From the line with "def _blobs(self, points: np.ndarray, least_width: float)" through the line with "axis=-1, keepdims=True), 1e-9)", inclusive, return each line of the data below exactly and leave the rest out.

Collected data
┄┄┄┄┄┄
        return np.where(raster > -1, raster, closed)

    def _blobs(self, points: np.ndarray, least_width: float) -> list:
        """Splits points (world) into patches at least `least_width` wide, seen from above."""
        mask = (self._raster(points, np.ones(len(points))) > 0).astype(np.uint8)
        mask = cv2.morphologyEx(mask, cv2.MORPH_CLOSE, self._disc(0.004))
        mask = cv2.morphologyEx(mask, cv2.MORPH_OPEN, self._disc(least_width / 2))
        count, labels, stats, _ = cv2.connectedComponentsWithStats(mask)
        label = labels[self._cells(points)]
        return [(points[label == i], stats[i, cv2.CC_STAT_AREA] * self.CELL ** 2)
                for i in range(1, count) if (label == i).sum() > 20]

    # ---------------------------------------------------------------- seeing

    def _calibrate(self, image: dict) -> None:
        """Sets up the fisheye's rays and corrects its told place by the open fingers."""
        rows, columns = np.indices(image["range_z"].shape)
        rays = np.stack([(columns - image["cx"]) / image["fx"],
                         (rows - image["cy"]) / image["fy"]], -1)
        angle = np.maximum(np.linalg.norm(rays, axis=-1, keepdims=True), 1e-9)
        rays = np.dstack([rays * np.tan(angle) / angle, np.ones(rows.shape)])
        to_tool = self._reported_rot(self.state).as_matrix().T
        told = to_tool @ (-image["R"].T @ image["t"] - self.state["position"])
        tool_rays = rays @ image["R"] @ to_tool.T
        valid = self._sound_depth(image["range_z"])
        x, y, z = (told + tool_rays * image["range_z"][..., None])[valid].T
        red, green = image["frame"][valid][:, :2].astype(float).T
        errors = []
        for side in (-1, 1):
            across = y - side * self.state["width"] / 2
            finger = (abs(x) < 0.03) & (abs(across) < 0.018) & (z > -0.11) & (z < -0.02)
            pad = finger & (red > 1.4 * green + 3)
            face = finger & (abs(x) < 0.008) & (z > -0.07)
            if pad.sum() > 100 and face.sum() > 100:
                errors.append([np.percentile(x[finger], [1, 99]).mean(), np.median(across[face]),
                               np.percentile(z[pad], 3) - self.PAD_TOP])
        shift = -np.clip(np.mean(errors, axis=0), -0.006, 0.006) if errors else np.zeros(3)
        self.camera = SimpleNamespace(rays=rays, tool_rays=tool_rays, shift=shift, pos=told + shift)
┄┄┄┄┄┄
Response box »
    def _blobs(self, points: np.ndarray, least_width: float) -> list:
        """Splits points (world) into patches at least `least_width` wide, seen from above."""
        mask = (self._raster(points, np.ones(len(points))) > 0).astype(np.uint8)
        mask = cv2.morphologyEx(mask, cv2.MORPH_CLOSE, self._disc(0.004))
        mask = cv2.morphologyEx(mask, cv2.MORPH_OPEN, self._disc(least_width / 2))
        count, labels, stats, _ = cv2.connectedComponentsWithStats(mask)
        label = labels[self._cells(points)]
        return [(points[label == i], stats[i, cv2.CC_STAT_AREA] * self.CELL ** 2)
                for i in range(1, count) if (label == i).sum() > 20]

    # ---------------------------------------------------------------- seeing

    def _calibrate(self, image: dict) -> None:
        """Sets up the fisheye's rays and corrects its told place by the open fingers."""
        rows, columns = np.indices(image["range_z"].shape)
        rays = np.stack([(columns - image["cx"]) / image["fx"],
                         (rows - image["cy"]) / image["fy"]], -1)
        angle = np.maximum(np.linalg.norm(rays, axis=-1, keepdims=True), 1e-9)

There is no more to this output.